Таким образом, СССР и его союзники поступили по отношению к ЧССР хотя и в нарушение международно-правовых норм, но в соответствии с принципами внутриблоковой (союзнической) реальной политики, которые применялись задолго до эпохи холодной войны: достаточно вспомнить о взаимодействии дома Габсбургов с царской Россией при уничтожении самопровозглашенной венгерской государственности в 1849 г.

Право на «свободу рук» в  своей сфере влияния признавалось за СССР и западными державами, что (как отмечалось в докладах И. И. Орлика и др.) предопределило сдержанность их реакции на чехословацкие события27. Начиная с весны 1968 г. сотрудники госдепа США, внимательно следившие за происходящим в Чехословакии, в неофициальных разговорах с чехословацкими дипломатами призывали к осторожности и давали понять собеседникам, что «США признают интересы СССР в Восточной Европе и не допустят, чтобы ЧССР стала причиной конфронтации между великими державами». Придерживаясь выжидательной позиции, официальный Вашингтон старался не делать каких-либо жестов, которые могли быть истолкованы как попытки вмешательства во внутренние дела ЧССР и стать предлогом для силовых действий со стороны СССР. Дело доходило до давления госдепа на прессу с требованием ослабить внимание к событиям в Чехословакии. Нормальные отношения с СССР и перспективу заключения договора об ограничении стратегических вооружений Вашингтон отнюдь не хотел приносить в жертву реализации в общем-то чуждых себе идей «социализма с человеческим лицом». По мере усиления давления союзников на руководство ЧССР (Варшавский ультиматум середины июля) и повышения реальной угрозы военного вмешательства осторожность американской администрации только возрастает. Причем позицию невмешательства разделяла и оппозиция - боровшиеся за власть республиканцы.
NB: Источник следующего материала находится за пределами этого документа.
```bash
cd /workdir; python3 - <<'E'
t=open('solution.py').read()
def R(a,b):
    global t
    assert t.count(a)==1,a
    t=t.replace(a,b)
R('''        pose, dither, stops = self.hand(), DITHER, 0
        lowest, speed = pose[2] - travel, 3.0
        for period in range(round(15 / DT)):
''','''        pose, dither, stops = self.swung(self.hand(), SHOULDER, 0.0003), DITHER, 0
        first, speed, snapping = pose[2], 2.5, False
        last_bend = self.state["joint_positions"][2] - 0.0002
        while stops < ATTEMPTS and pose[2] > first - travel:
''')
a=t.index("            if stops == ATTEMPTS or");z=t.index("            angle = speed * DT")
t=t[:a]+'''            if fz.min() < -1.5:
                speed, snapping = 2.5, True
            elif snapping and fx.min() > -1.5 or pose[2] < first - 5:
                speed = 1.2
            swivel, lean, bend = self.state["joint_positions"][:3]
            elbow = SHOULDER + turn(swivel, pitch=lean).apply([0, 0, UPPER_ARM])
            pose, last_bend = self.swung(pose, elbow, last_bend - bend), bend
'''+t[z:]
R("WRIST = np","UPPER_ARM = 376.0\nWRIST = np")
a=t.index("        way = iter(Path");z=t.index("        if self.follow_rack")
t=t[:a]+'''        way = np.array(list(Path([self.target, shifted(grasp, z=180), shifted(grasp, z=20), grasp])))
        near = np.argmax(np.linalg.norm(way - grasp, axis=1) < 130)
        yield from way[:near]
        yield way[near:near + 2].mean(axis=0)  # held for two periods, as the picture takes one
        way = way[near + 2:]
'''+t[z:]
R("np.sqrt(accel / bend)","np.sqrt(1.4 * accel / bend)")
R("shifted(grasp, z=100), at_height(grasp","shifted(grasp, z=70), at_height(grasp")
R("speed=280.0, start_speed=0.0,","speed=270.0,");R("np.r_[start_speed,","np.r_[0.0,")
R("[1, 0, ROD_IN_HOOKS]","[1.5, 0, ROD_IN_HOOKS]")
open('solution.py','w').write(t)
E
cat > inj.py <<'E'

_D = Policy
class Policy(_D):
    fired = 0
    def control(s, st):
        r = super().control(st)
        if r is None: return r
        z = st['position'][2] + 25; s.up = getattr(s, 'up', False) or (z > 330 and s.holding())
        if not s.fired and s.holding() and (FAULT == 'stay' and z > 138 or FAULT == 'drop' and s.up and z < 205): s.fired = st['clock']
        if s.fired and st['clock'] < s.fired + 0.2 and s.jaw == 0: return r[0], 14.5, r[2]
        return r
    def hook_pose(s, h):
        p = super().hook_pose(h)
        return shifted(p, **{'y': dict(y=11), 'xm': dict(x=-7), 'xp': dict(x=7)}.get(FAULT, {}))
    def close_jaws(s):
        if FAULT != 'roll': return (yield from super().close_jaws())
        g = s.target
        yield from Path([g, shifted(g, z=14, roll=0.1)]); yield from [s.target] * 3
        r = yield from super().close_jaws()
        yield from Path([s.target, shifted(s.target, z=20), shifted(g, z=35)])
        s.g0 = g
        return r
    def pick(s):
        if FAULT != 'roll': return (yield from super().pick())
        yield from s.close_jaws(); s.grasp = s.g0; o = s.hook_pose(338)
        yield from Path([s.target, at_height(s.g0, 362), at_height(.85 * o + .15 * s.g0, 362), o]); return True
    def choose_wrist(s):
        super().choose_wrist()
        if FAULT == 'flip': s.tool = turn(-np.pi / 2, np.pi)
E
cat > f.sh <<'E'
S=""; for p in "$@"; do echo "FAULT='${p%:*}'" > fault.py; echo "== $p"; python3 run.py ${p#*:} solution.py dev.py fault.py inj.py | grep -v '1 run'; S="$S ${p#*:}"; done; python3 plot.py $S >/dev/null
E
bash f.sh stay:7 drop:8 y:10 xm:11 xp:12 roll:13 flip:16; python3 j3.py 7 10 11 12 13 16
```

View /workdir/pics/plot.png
На конференции в ходе дискуссий обращалось внимание на необходимость учитывать фактор войны во Вьетнаме (точно так же, как невозможно сбрасывать со счетов суэцкий, ближневосточный контекст при обращении к венгерскому кризису 1956 г.). Планы Пентагона направить во Вьетнам большую партию призванных резервистов (до 200 тыс. человек) вызвали в марте 1968 г. бурю общественного негодования после того как информация об этом просочилась в печать. Антивоенное движение оказалось эффективным, приведя к пересмотру всей вьетнамской политики. Совершенно очевидно, что американское общественное мнение явно не поддержало бы новой военной авантюры. Политика администрации Л. Джонсона в чехословацком вопросе была подчинена задаче сохранения диалога с СССР на основе поддержания межблокового равновесия (Показательно, что и после 21 августа в Вашингтоне, осуждая акцию, не хотели вместе с тем сжигать мостов к СССР)28.